50 new state-paid local rabbi posts to be created by Religious Services Ministry

Although the ministry now appears willing to start making such appointments once again it is unclear how it will overcome this legal obstacle.

Followers of ultra-orthodox Jewish rabbi Moses Teitelbaum of the Satmar Hassidim pack the Congregation Yetev Lev D'Satmar in the town of Kirays Joel, New York (photo credit: REUTERS)
Followers of ultra-orthodox Jewish rabbi Moses Teitelbaum of the Satmar Hassidim pack the Congregation Yetev Lev D'Satmar in the town of Kirays Joel, New York
(photo credit: REUTERS)
The Religious Services Ministry has secured agreement from the Treasury to create 50 new state-paid local rabbi positions over the next two years.
Religious Services Minister David Azoulay of Shas and Ministry Director Oded Flus gave notice of the new positions at a hearing of the Knesset Finance Committee on Wednesday.
During the hearing, Azoulay said vacancies for neighborhood and town rabbis had gone unfilled in recent years.

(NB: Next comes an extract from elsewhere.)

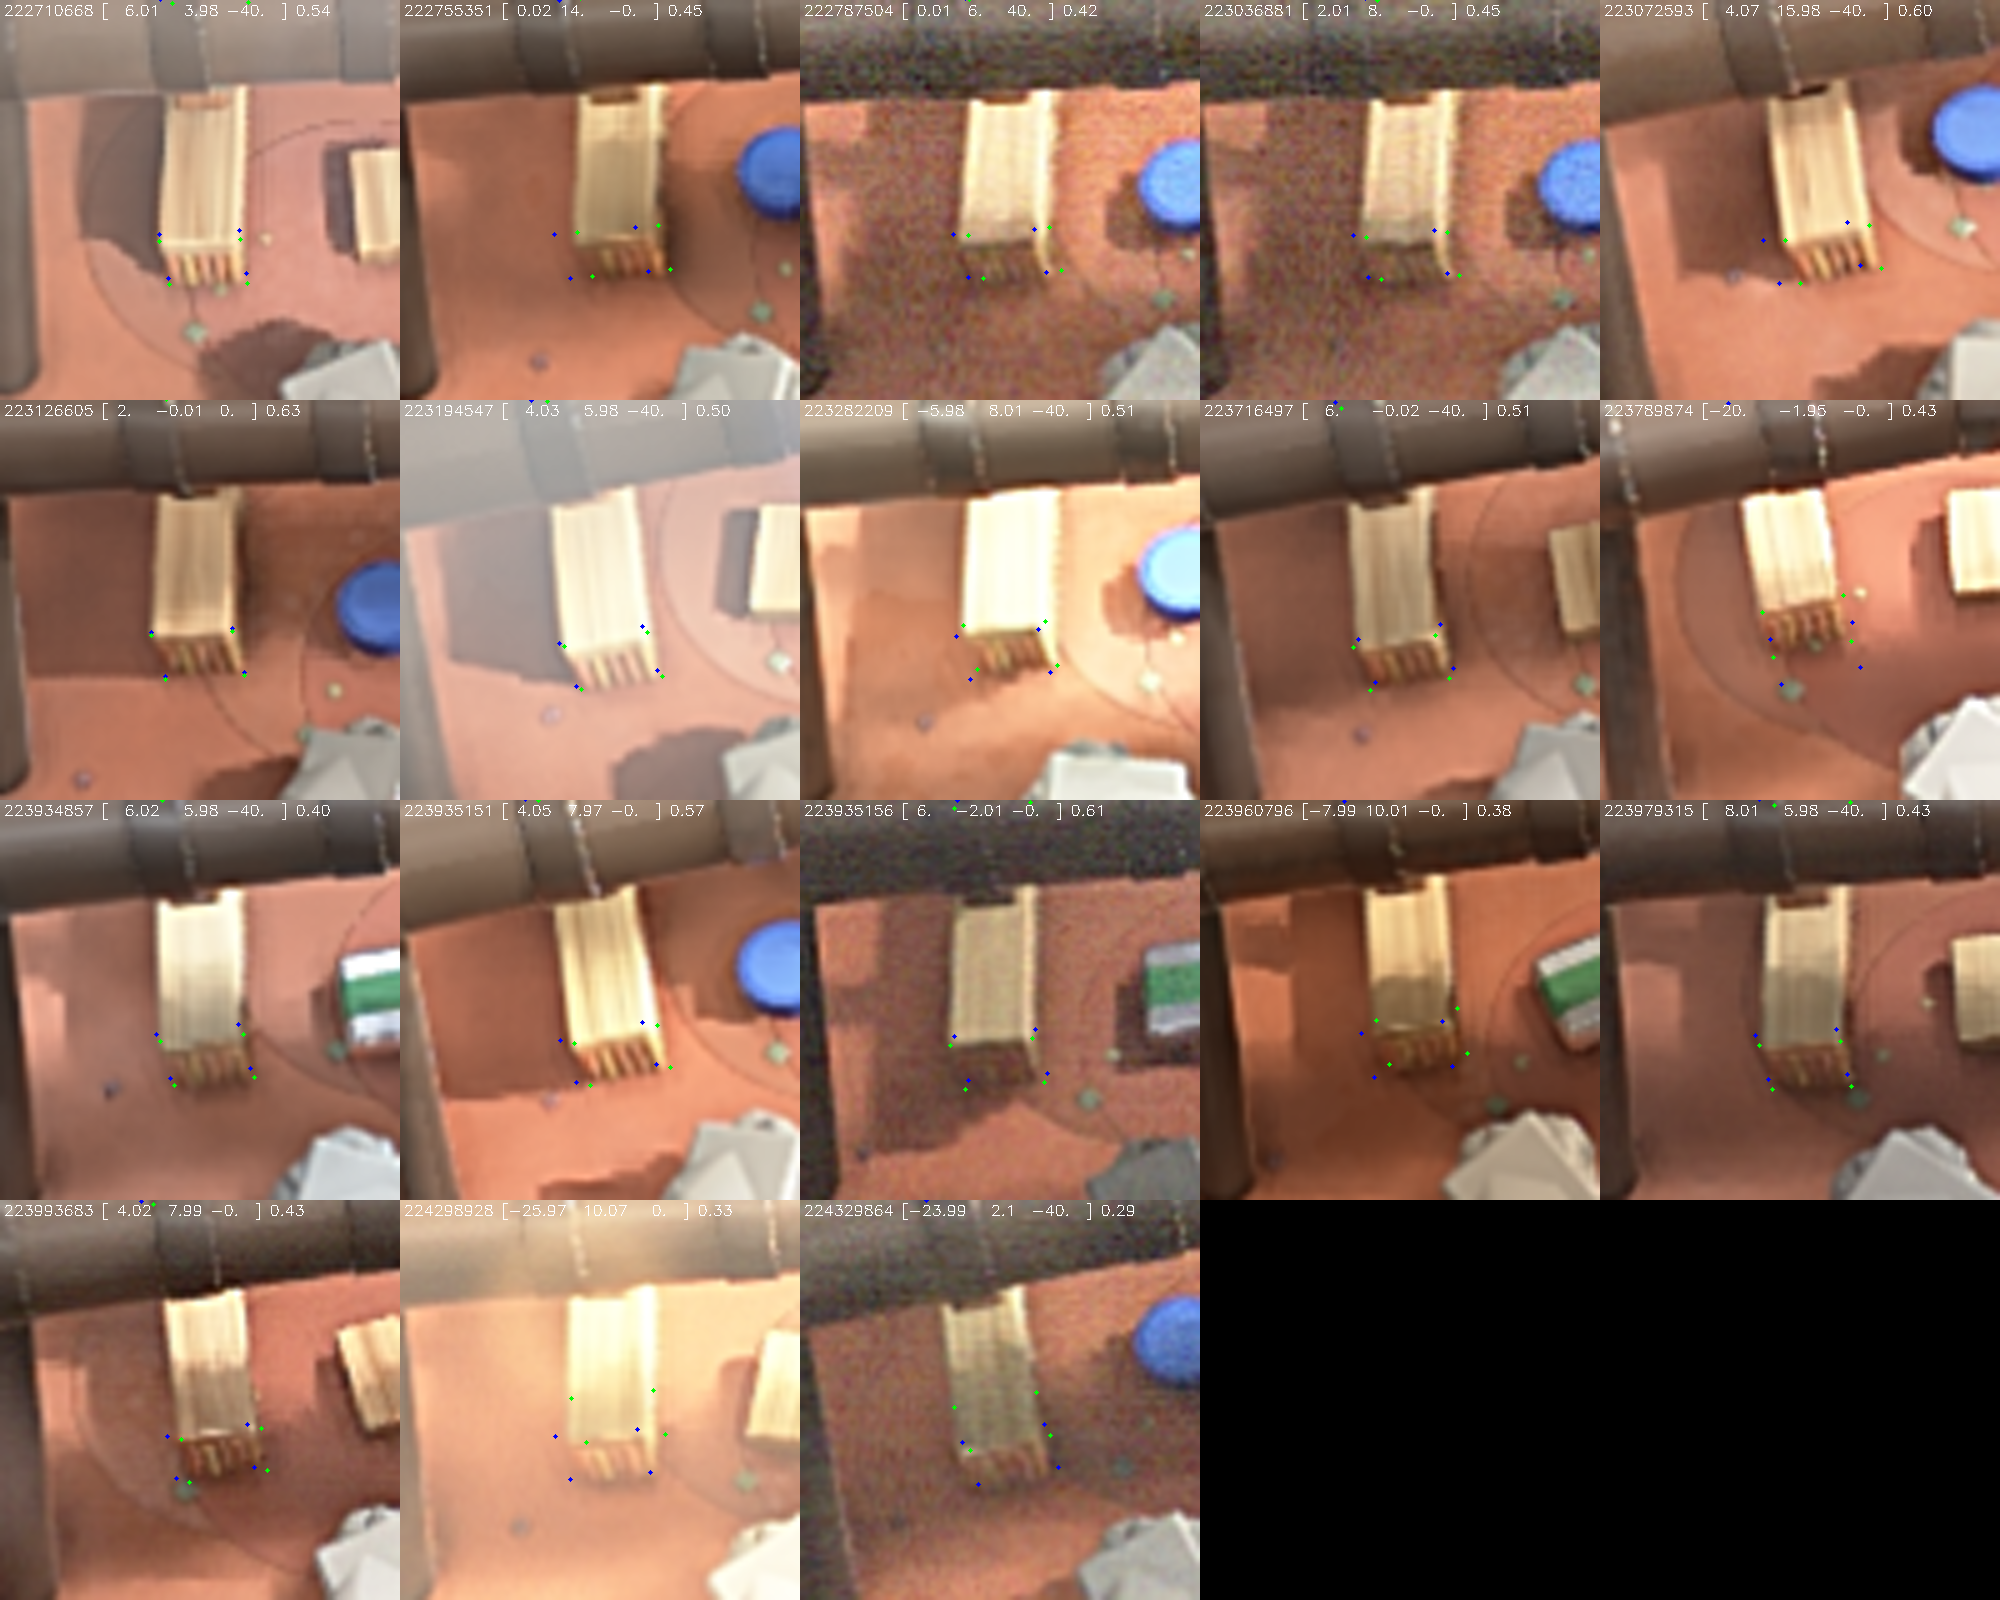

And though funds were designated by the Finance Ministry for these positions, he said those allocations returned to the Treasury when the posts were left vacant.
One of the main reasons those appointments were not made, was because of a petition to the High Court of Justice brought by members of progressive Jewish denominations.
In the petition, they argued that it was discriminatory to exclude non-Orthodox rabbis from consideration in filling the posts.
Now that the ministry appears willing to resume making the appointments and fill the vacancies, it is unclear how that legal obstacle will be overcome.
Azoulay also said that the ministry was working to increase wages of statepaid rabbis, which can be as low as NIS 5,000, although many of those salaries are not for full time work commitments.
The religious-Zionist lobbying group Ne’emanei Torah Va’Avodah said that, while it was important to raise the salaries of statepaid rabbis, such measures should only be taken as part of wider reforms.
In particular, the organization pointed out that neighborhood, town and regional rabbis are appointed for an indeterminate length of time, and a rabbi elected to a post can hold it until retirement without need of being additional appointment or election.
The group was also critical of the fact that no MKs from Bayit Yehudi or from nonreligious parties, other than MK Elazar Stern of Yesh Atid and MK Rachel Azaria of Kulanu, attended the hearing.
“Anyone who has talked about the importance of the Jewish identity of the state, abandoned it by being absent from this hearing, in which the outline for religious services in the next two years was delineated,” the group said in a statement given to the press following the hearing.
Alongside the details regarding state-paid rabbis, Azoulay also said that the ministry would stop the use of multi-level burial plots, despite having invested NIS 250 million in that arrangement in recent years.
Multi-level burial structures capable of housing several tombs, one above the other, were part of a campaign led by the ministry several years ago under former minister and current MK Ya’acov Margi, and begun in response to a severe land shortage.
But a clause in the UTJ coalition agreement with the Likud called for halting multi-level burial due to religious objections, even though the late Rabbi Ovadia Yosef, an esteemed arbiter of Jewish law, ruled the burial method acceptable according to Jewish religious law.
Committee chairman MK Moshe Gafni of United Torah Judaism said during the hearing that he would work to further increase the budget of the Religious Services Ministry, to fund new state-paid positions for local rabbis and create others on regional rabbinical courts.
The number of rabbinical court posts has not increased in line with population growth of recent years. That lack of manpower is frequently cited as a significant problem in the management and service of those courts.
Flus said that the 130 local religious councils throughout the country have been streamlined, reducing their combined budget deficit from NIS 259m. to just NIS 20m.
At the same time, he said, services such as marriage registration, kashrut supervision, burial and “Torah culture” have been improved.